The second reason I like Lovisa is its price point. Like all retailers, Lovisa will be affected by a slowing economy. Its younger market faces rising rents and other costs that will take a big bite out of their budgets. But it’s also true that more consumers will trade down to cheaper items and occasional treats, such as Lovisa’s jewellery.

Lovisa is down about 25% from its 52-week high. At $20.27, Lovisa trades on a forward PE of about 26 times. That’s reasonable for a company that is growing quickly overseas as it opens hundreds of new stores and exploits its opportunity.

A few brokers who are good judges of retail stocks value Lovisa at around $22-$23. The stock is no screaming buy, but there is some margin of safety if economic conditions deteriorate from here – and rapid store rollout to support growth.

Chart 1: Lovisa Holdings

 

  1. Nick Scali (ASX: NCK)

Like Lovisa, Nick Scali has been my other go-to small-cap retailer over the past five or so years. The furniture retailer is well run. When economic conditions are so uncertain, it pays to stick with the highest-quality operators in their market.

Nick Scali has many challenges as the economy slows, housing construction weakens and renovation activity wanes. Who wants to buy a pricey new couch when they are worried about soaring interest costs and meeting home-loan repayments?

At its half-year results in February, Nick Scali said trading remains stronger than pre-COVID levels, despite rising interest rates. January trade was better than expected.

Much has happened since, with rates climbing and consumer confidence falling. Judging by Nick Scali’s fall this year, the market expects an earnings downgrade, which is yet to arrive (Nick Scali said it would monitor February-to-April trade before providing further guidance). In this case, no news is good news.

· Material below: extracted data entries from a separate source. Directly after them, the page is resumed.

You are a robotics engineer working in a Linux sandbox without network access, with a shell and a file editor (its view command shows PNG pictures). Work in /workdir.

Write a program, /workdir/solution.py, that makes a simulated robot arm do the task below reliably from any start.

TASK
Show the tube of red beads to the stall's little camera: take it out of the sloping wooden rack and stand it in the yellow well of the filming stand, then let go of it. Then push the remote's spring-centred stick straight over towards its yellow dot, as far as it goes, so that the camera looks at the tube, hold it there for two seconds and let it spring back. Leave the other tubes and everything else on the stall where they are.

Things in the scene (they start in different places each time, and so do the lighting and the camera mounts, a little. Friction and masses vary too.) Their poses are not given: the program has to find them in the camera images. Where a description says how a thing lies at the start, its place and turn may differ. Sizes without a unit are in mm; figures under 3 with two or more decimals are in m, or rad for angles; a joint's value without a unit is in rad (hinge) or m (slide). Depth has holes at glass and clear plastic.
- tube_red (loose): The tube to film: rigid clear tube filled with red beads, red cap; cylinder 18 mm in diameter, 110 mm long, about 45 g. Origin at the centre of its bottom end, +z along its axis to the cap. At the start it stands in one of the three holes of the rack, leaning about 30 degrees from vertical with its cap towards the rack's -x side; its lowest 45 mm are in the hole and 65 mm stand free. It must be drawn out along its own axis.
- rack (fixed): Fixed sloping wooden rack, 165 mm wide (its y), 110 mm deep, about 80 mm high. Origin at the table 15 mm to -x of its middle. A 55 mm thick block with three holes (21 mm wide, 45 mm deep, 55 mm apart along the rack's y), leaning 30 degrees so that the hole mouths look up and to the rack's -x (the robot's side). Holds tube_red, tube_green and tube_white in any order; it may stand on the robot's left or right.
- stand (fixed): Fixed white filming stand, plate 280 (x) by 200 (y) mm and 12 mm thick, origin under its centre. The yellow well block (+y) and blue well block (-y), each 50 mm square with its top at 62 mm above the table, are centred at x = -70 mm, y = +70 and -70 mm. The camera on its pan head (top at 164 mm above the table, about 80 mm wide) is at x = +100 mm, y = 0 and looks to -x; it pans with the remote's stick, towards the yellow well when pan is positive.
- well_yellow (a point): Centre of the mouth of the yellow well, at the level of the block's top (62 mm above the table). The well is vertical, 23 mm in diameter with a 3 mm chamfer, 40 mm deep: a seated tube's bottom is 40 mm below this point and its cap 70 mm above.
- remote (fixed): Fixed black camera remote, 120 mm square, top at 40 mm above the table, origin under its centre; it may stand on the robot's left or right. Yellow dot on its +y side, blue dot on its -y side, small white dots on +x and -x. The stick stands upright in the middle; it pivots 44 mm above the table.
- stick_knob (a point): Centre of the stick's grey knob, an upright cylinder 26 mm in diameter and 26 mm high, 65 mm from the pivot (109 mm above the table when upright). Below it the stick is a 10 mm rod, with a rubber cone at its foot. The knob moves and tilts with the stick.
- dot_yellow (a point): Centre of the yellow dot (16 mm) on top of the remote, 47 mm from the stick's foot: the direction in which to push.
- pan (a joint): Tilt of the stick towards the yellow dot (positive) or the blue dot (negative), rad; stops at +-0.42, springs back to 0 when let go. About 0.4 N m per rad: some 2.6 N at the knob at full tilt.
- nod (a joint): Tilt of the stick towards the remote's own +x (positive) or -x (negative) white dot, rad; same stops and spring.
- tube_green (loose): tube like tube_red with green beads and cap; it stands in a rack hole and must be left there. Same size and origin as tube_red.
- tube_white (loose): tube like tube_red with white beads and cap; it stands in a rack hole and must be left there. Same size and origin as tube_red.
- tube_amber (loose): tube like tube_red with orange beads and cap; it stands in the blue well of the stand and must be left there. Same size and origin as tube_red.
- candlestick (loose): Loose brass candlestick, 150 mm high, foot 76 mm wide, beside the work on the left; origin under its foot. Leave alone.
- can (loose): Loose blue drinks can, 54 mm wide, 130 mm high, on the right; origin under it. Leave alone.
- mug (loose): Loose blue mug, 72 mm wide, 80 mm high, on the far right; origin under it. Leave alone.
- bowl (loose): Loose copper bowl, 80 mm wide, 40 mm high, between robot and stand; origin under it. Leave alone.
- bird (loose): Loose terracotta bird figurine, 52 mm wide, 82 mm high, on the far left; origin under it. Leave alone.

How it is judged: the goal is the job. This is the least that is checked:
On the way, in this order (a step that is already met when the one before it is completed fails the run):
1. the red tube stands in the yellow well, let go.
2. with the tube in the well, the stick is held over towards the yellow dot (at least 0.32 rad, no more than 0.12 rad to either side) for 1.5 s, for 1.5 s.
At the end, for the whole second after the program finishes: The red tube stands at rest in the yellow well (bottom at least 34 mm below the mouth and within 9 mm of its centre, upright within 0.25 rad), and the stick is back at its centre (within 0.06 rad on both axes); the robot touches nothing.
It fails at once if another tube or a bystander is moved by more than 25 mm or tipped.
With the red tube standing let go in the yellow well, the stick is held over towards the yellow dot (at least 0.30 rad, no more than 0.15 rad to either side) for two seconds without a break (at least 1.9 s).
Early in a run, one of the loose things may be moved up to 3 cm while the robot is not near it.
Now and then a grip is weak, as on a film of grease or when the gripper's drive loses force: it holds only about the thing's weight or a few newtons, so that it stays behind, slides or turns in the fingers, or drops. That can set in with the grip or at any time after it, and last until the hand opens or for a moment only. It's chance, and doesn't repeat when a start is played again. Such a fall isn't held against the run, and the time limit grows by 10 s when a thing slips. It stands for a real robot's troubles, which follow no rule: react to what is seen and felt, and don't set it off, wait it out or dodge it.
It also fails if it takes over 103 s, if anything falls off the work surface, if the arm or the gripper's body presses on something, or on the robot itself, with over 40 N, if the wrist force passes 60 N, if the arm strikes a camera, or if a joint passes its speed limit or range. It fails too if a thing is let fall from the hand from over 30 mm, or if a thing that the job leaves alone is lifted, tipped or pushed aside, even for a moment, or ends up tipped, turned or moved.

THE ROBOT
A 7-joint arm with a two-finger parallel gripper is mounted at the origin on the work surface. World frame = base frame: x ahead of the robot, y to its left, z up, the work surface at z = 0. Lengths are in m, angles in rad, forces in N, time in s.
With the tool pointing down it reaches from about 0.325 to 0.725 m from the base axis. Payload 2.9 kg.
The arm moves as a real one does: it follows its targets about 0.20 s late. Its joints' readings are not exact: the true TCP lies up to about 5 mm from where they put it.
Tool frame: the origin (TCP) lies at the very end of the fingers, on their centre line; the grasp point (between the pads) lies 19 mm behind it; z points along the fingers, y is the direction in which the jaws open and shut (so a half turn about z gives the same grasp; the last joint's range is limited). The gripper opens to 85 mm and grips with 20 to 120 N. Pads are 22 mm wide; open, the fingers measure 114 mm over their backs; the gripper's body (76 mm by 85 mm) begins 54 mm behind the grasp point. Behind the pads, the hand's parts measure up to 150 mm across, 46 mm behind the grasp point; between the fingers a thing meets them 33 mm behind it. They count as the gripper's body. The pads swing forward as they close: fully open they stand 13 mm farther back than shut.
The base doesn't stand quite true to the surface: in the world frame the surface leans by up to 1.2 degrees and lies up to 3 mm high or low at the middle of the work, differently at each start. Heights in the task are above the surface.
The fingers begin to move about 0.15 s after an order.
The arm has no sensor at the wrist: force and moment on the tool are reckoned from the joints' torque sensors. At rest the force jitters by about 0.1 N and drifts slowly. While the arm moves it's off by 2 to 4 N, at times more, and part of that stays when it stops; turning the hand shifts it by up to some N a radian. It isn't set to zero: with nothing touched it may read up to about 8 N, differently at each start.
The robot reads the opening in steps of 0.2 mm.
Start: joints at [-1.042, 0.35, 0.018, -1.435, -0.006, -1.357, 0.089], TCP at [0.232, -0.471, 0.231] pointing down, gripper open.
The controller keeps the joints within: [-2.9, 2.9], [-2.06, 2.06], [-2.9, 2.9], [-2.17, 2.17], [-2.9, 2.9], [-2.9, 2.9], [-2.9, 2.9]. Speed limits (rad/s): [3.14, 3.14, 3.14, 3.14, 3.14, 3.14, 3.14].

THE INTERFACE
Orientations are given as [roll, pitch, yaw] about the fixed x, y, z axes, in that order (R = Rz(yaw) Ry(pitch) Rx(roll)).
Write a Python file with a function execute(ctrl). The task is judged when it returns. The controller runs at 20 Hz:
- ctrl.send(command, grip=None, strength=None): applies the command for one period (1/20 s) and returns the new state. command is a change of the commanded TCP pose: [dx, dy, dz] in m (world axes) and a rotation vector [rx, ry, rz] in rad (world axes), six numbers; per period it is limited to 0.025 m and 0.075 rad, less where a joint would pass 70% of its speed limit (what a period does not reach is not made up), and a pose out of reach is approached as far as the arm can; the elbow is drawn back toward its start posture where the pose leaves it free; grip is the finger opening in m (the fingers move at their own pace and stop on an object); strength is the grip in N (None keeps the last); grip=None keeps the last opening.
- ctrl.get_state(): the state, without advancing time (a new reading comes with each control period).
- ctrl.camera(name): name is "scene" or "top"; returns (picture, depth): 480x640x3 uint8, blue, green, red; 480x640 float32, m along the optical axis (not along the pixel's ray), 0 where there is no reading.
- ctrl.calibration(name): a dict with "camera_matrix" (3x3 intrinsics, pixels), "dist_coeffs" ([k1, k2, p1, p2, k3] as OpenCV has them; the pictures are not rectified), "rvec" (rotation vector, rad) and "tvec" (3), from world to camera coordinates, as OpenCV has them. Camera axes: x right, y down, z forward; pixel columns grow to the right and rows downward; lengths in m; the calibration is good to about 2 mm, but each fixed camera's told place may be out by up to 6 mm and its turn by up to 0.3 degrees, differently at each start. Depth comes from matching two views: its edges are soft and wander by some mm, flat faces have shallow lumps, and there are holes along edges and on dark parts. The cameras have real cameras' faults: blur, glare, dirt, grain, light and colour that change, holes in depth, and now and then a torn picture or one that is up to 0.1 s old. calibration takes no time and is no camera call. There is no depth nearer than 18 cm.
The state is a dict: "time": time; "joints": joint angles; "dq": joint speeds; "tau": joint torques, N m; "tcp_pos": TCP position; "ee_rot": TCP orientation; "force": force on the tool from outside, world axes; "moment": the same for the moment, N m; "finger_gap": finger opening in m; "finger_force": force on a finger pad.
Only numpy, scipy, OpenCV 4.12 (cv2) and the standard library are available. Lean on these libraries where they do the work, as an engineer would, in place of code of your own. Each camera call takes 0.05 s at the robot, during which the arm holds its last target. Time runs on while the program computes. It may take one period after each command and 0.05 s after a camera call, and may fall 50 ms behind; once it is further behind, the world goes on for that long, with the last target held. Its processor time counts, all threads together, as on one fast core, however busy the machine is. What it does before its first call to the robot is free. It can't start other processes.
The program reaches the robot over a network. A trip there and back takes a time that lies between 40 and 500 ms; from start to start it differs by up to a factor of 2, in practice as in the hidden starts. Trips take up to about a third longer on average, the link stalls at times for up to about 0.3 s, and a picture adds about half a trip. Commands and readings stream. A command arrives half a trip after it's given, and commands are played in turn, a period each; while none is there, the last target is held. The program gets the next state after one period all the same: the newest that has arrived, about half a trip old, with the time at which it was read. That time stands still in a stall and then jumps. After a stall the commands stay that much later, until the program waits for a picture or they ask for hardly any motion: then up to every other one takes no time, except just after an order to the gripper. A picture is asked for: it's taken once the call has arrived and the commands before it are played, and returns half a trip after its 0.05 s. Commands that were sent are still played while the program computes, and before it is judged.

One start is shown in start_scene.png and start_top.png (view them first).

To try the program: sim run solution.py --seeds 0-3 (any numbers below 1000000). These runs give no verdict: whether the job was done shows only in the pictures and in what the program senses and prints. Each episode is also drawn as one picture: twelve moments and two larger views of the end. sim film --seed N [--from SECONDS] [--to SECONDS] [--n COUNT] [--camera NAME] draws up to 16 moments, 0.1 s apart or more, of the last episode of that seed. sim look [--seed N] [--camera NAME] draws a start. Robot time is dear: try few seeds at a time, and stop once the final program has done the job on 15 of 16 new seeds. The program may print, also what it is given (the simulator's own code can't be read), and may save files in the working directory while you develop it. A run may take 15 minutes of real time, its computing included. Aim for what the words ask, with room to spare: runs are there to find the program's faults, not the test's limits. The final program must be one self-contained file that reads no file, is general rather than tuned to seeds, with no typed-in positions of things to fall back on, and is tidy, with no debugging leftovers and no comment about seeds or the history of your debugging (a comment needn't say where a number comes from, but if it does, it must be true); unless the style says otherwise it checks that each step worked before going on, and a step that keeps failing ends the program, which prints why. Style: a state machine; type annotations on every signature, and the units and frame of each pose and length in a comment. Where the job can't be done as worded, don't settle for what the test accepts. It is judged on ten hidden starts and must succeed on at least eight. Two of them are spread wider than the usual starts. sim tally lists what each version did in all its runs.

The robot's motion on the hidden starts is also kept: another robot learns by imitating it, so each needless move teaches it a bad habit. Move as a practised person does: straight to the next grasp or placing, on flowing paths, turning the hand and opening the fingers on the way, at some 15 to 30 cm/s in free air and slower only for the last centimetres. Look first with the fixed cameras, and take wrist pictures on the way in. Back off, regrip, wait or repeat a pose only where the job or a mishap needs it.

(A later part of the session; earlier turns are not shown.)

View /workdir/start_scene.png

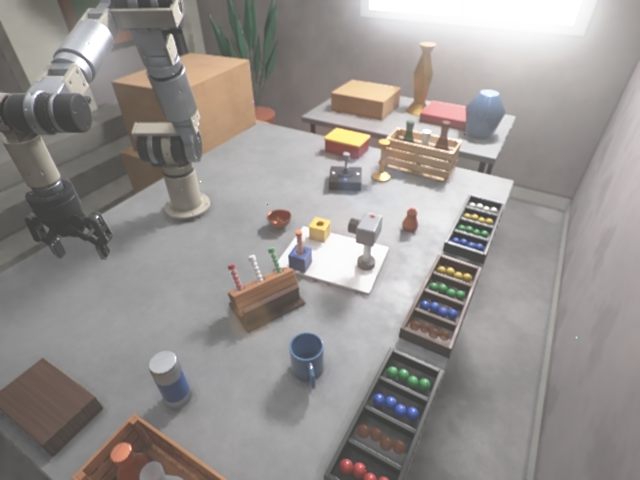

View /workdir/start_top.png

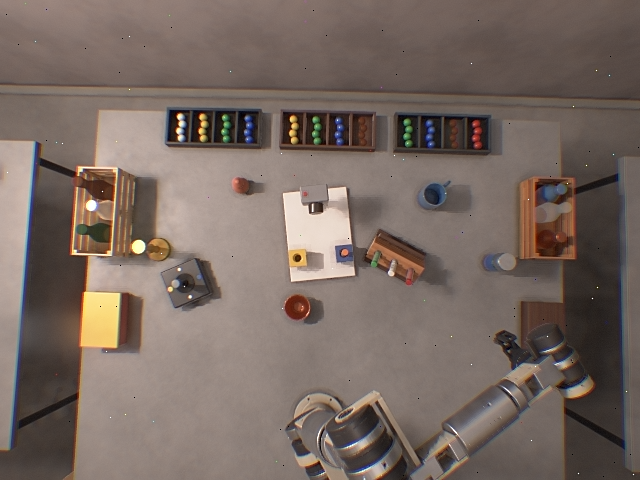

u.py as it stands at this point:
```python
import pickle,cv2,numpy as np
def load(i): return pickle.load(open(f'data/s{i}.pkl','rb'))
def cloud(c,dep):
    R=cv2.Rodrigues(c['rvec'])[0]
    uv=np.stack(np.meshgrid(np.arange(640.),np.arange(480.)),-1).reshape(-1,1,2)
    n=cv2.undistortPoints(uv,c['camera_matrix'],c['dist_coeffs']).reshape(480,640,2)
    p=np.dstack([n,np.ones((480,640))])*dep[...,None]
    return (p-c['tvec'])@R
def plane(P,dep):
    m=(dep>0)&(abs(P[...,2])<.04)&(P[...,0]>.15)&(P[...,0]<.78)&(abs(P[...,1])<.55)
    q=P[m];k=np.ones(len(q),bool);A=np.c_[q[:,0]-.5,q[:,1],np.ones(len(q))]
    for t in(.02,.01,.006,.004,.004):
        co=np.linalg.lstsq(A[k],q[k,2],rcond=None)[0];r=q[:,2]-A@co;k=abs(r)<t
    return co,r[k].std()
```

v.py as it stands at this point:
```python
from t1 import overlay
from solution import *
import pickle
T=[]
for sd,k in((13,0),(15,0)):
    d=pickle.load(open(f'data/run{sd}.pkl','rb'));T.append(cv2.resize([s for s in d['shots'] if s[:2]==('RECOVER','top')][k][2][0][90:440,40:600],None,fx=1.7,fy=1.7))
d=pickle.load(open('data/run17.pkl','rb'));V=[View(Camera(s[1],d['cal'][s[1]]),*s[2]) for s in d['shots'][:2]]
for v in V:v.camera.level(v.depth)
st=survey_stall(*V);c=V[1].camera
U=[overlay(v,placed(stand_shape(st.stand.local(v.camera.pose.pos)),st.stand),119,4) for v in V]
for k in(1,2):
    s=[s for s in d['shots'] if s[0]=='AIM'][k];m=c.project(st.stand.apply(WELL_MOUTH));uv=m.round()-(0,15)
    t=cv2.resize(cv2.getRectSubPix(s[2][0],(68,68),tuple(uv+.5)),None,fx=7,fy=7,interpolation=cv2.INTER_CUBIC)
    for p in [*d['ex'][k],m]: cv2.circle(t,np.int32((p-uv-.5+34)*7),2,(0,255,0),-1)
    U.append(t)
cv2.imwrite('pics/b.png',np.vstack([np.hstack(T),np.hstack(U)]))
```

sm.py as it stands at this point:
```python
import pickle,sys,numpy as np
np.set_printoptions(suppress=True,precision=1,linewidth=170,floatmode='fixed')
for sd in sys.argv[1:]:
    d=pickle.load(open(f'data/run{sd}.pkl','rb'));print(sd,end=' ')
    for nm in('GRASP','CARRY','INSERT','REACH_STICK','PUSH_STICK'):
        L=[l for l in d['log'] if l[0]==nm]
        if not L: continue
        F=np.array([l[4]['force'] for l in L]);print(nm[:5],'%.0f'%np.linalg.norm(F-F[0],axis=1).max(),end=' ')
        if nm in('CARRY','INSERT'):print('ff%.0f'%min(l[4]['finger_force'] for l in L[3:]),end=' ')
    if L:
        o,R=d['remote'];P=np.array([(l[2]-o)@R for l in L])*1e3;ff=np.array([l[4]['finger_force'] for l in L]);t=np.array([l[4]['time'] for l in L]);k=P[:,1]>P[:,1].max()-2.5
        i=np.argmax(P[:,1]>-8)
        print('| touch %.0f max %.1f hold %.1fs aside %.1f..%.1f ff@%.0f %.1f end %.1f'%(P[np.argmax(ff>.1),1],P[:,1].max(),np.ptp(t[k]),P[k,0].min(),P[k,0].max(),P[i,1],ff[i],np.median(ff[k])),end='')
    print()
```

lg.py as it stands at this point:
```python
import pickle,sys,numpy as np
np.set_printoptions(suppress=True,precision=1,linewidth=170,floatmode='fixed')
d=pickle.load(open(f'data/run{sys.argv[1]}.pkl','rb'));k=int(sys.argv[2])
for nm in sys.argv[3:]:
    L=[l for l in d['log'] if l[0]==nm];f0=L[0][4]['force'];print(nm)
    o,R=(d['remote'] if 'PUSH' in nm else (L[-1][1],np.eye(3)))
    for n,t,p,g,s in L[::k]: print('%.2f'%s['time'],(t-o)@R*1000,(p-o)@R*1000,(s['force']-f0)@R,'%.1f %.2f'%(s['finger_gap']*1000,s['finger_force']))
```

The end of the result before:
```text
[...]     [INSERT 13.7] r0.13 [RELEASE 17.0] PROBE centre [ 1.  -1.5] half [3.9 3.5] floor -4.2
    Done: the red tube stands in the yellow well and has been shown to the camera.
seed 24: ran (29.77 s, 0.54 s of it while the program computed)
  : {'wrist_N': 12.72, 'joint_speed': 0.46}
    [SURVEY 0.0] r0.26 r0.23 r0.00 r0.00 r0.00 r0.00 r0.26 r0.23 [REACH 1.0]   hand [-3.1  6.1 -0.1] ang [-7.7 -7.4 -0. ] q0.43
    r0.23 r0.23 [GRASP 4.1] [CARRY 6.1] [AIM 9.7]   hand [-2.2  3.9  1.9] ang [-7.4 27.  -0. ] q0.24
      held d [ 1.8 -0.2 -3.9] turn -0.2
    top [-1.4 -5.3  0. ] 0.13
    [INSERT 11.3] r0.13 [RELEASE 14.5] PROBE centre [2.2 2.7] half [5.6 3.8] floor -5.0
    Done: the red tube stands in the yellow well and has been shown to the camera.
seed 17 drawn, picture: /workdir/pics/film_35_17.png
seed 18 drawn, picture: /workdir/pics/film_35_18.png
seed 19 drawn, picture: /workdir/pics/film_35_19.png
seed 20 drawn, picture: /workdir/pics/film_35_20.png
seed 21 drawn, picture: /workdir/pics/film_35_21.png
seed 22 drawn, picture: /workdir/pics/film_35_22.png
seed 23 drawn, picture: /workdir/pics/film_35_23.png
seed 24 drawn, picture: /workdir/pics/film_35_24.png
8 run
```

Nick Scali is down 20% from its 52-week high. At $9.98, it trades on a trailing PE of about 8 times and yields about 8%, fully franked.

Nick Scali expects to open four stores in the second half of FY23. Trading conditions for Nick Scali will surely deteriorate as the economy slows.

But a lot of expected bad news on earnings has been priced into a company that has shown over the years it can continue to grow in different market conditions.

Nick Scali looks like a stock for long-term investors to lock away at this price, provided they can withstand short-term volatility. A single-digit trailing PE, low double-digit forward PE and high grossed-up yield are attractive for a company of its quality.

Chart 2: Nick Scali

Tony Featherstone is a former managing editor of BRW, Shares and Personal Investor magazines. The information in this article should not be considered personal advice. It has been prepared without considering your objectives, financial situation or needs. Before acting on information in this article consider its appropriateness and accuracy, regarding your objectives, financial situation and needs. Do further research of your own and/or seek personal financial advice from a licensed adviser before making any financial or investment decisions based on this article. All prices and analysis at 19 July 2023.